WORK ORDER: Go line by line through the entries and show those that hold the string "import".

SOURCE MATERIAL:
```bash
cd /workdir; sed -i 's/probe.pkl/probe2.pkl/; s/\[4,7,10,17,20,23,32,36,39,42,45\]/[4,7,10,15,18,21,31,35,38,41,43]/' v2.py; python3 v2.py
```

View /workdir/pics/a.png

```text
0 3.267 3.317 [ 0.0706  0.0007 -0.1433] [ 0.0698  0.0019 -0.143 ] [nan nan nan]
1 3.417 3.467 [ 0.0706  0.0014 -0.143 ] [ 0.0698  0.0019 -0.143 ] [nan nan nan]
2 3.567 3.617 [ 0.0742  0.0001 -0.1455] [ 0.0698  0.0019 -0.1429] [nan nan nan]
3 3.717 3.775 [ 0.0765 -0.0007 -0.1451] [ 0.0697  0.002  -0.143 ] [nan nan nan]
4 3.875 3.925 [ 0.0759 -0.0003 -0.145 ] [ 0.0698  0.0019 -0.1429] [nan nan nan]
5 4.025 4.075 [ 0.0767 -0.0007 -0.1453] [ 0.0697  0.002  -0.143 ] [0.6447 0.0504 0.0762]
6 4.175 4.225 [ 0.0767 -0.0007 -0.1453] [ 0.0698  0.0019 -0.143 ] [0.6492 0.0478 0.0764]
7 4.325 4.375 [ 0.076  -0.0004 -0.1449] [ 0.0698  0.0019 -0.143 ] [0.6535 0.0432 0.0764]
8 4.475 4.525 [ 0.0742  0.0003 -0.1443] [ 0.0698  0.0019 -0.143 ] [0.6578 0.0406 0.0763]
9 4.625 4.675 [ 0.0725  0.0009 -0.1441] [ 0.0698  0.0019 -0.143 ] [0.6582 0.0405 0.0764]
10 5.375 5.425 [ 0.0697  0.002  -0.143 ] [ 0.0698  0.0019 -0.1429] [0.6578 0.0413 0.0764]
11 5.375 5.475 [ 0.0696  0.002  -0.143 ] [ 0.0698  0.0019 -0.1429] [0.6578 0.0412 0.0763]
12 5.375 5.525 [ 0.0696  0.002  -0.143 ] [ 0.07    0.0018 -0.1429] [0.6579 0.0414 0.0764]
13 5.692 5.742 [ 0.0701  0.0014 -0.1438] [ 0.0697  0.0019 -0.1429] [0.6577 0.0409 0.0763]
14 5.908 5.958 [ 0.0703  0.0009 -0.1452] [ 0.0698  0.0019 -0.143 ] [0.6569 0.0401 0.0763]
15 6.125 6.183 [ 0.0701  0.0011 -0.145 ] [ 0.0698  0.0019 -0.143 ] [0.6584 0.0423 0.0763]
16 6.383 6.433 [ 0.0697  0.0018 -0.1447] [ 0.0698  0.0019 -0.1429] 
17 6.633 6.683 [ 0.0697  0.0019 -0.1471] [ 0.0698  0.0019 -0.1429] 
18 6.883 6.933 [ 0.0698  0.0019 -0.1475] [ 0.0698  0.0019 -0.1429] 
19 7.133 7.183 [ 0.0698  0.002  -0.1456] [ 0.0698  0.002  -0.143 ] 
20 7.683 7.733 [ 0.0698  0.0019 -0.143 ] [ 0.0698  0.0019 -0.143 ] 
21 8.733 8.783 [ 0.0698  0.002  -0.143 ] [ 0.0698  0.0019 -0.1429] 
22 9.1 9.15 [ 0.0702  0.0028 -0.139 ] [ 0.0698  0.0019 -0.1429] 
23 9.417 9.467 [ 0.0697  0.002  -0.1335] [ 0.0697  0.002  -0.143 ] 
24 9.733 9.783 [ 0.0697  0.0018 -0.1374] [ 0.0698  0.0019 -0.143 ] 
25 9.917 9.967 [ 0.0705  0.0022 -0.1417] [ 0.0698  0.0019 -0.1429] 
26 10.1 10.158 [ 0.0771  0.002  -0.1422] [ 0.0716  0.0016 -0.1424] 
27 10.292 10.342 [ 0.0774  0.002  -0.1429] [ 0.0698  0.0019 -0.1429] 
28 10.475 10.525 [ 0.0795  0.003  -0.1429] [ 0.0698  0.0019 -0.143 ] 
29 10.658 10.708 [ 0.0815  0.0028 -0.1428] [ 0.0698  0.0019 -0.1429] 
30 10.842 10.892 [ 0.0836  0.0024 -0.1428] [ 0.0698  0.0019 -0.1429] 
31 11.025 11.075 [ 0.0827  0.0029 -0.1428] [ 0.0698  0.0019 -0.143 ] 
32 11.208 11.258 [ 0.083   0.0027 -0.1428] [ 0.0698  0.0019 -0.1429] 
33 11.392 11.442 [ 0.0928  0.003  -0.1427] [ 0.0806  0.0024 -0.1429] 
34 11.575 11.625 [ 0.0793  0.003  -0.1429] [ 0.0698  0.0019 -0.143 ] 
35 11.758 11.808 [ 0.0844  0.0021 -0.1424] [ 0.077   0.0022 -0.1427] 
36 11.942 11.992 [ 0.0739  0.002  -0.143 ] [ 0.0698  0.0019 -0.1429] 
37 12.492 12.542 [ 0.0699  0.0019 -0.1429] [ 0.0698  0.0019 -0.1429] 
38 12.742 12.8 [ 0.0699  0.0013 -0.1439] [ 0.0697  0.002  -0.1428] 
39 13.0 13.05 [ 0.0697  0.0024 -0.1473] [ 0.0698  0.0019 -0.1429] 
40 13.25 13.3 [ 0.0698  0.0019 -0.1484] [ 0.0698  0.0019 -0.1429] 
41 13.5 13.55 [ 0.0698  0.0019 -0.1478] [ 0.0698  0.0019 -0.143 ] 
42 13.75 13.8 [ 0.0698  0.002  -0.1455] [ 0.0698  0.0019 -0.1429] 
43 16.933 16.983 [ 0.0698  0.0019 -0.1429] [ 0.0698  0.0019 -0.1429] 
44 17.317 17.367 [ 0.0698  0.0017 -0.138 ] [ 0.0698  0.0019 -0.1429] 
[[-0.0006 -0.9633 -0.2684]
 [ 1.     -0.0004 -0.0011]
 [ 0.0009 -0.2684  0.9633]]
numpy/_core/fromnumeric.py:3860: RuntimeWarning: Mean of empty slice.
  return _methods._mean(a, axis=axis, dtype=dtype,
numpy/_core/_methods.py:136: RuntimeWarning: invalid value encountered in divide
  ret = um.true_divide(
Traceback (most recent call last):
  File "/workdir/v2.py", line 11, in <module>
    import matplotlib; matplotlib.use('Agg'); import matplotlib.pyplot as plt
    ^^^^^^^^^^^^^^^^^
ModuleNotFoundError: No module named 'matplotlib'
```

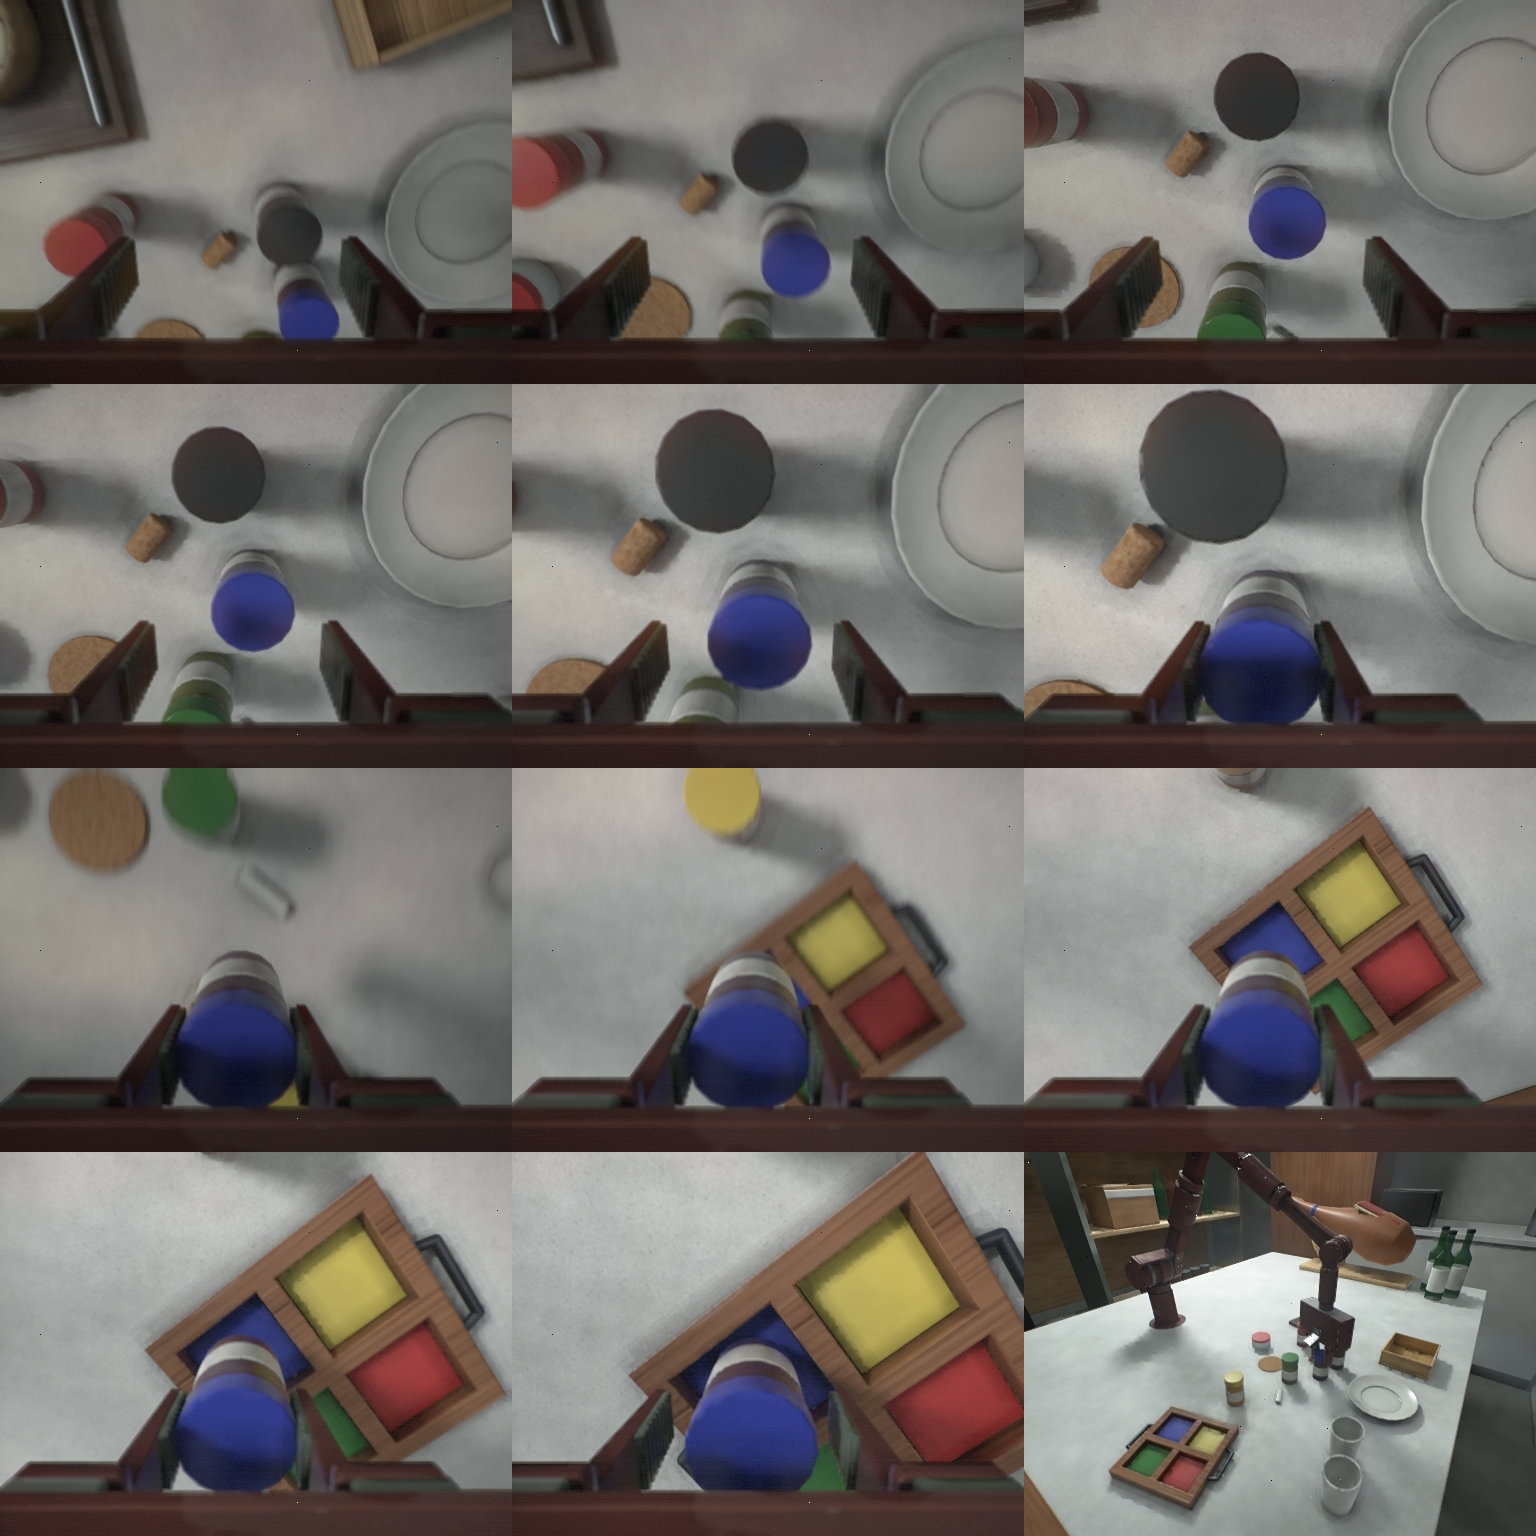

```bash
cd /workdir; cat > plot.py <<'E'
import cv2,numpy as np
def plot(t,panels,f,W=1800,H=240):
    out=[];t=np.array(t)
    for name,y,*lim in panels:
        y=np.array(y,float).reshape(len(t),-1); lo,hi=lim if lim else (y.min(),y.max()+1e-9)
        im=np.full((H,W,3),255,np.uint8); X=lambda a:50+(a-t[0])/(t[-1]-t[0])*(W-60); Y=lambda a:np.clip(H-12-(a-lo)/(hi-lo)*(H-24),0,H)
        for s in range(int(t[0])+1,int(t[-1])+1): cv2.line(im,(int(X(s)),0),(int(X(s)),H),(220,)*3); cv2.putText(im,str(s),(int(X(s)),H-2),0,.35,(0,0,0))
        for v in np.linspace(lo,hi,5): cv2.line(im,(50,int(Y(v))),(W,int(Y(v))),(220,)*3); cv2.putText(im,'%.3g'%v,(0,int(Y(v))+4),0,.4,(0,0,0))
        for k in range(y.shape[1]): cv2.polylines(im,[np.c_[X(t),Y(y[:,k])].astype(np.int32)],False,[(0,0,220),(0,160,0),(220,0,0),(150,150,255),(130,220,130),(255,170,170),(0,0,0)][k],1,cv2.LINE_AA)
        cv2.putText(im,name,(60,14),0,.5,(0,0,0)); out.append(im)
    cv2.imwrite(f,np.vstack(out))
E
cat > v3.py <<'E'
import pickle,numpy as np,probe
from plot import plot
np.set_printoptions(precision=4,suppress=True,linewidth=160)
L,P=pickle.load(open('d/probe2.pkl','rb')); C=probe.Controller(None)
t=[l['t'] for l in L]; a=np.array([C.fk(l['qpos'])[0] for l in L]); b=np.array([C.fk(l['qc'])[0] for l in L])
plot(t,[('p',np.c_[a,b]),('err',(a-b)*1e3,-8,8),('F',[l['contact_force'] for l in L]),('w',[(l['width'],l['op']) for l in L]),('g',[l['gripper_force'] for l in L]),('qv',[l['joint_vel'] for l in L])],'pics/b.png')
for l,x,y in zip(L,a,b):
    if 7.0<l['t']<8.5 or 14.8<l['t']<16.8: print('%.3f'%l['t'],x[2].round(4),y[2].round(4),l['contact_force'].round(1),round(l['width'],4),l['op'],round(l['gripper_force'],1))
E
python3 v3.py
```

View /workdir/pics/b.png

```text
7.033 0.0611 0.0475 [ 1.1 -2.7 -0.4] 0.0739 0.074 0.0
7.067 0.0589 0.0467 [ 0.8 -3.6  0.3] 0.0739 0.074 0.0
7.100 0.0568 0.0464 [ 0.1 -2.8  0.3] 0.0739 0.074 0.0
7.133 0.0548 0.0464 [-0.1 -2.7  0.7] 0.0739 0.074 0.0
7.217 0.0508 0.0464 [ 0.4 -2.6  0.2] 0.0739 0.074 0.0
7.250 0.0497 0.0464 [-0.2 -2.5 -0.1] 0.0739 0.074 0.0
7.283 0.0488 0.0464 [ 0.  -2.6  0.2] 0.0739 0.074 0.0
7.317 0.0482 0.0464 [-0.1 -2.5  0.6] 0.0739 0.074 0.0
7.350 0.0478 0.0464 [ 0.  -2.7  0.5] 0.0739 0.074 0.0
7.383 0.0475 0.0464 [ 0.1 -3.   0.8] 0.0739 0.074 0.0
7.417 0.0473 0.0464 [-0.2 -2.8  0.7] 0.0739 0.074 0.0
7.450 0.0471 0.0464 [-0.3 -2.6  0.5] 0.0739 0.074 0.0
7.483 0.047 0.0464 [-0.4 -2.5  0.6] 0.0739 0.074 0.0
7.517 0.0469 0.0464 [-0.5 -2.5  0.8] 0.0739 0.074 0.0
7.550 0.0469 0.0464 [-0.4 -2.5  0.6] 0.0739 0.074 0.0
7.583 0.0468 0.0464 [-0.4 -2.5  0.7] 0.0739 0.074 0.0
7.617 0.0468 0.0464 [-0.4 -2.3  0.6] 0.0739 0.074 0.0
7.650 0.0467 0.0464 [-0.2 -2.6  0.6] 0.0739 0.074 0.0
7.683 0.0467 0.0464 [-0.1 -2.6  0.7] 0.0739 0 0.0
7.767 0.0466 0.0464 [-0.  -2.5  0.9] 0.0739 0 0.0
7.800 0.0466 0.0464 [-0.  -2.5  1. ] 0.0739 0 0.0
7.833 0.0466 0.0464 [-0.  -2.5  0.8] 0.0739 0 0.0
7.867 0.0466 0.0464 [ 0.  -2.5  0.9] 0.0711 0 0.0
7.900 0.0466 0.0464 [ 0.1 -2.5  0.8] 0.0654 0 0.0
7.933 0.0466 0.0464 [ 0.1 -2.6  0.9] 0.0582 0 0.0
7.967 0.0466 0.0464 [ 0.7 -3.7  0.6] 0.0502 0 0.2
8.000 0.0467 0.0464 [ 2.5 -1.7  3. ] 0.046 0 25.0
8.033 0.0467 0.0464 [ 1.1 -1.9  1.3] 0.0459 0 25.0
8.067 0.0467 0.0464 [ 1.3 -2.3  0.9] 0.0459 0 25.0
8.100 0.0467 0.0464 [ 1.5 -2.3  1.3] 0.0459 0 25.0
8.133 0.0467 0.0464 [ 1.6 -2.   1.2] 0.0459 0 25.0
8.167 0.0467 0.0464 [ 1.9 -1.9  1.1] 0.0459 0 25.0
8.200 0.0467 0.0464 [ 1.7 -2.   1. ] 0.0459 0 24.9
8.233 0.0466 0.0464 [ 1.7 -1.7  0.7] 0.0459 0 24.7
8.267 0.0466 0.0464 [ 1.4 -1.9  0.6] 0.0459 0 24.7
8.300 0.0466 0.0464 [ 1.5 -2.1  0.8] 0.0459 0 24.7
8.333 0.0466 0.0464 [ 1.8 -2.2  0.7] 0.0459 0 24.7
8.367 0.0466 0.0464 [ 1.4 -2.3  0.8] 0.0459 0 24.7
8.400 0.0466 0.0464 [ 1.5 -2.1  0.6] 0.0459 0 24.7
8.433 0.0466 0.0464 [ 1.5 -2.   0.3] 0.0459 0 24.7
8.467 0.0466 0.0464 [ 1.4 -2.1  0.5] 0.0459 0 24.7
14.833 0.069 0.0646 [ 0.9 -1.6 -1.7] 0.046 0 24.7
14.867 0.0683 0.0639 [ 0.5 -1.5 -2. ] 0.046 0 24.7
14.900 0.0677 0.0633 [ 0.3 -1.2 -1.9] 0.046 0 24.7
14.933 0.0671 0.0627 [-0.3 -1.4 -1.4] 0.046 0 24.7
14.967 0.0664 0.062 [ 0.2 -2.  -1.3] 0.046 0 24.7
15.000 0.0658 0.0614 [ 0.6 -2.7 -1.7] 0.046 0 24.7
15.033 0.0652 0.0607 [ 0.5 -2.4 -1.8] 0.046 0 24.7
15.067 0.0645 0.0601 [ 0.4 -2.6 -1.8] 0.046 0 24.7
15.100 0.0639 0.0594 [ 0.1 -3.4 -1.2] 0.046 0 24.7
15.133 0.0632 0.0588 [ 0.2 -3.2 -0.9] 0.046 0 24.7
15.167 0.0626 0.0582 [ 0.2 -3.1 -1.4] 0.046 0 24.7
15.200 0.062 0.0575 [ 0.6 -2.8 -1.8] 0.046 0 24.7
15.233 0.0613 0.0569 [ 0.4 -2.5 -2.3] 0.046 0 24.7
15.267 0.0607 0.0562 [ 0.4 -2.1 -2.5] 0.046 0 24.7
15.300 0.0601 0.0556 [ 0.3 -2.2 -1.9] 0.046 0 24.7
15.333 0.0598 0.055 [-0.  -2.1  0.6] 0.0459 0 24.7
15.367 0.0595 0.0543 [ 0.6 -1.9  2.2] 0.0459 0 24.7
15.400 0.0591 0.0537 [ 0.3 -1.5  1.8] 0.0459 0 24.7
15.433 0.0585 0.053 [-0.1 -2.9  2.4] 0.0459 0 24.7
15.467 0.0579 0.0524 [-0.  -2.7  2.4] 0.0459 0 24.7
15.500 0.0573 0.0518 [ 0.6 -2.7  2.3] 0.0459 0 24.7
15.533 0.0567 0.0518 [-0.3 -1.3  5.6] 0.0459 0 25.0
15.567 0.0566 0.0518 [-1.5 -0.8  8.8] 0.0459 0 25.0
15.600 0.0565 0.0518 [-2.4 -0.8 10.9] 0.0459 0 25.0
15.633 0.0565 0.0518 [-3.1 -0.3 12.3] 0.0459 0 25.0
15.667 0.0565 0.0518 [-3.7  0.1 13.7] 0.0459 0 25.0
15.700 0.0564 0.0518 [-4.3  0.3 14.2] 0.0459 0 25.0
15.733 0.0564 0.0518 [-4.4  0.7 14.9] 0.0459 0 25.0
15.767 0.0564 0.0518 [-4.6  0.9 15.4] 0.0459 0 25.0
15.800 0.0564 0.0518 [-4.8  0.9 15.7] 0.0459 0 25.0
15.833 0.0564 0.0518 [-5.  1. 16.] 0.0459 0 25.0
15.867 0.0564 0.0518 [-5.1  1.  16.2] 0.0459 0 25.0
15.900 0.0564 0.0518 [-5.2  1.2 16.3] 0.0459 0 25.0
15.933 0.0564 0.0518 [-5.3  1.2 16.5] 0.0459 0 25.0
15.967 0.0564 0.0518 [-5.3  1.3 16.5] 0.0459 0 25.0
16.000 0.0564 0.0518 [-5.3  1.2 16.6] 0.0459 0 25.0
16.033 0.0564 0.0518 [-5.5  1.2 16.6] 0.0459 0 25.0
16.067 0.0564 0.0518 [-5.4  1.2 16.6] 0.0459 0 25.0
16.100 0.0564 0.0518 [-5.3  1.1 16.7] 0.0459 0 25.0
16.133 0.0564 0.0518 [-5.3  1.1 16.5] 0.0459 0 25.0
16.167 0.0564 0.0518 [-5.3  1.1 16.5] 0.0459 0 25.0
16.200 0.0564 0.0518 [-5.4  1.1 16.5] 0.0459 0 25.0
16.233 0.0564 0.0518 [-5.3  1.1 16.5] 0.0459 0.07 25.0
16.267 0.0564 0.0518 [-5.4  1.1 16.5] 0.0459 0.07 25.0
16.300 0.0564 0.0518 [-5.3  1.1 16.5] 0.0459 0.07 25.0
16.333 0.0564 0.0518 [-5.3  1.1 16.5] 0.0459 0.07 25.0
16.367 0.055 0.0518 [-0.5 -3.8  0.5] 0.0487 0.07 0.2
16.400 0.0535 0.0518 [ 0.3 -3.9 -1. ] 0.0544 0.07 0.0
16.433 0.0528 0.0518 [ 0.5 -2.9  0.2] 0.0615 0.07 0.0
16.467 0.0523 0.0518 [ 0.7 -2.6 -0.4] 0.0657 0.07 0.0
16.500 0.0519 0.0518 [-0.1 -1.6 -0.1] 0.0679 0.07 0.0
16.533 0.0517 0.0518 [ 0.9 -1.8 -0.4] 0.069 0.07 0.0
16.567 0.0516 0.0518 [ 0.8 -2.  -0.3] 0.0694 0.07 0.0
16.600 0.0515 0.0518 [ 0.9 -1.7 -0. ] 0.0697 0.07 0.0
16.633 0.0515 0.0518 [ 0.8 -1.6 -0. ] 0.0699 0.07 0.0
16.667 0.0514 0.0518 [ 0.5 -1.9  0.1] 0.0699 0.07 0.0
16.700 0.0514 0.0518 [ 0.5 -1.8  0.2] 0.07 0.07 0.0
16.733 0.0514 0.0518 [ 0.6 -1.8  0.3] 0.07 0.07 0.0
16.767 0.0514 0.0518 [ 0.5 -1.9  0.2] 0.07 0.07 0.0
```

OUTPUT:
    import matplotlib; matplotlib.use('Agg'); import matplotlib.pyplot as plt
import cv2,numpy as np
import pickle,numpy as np,probe
from plot import plot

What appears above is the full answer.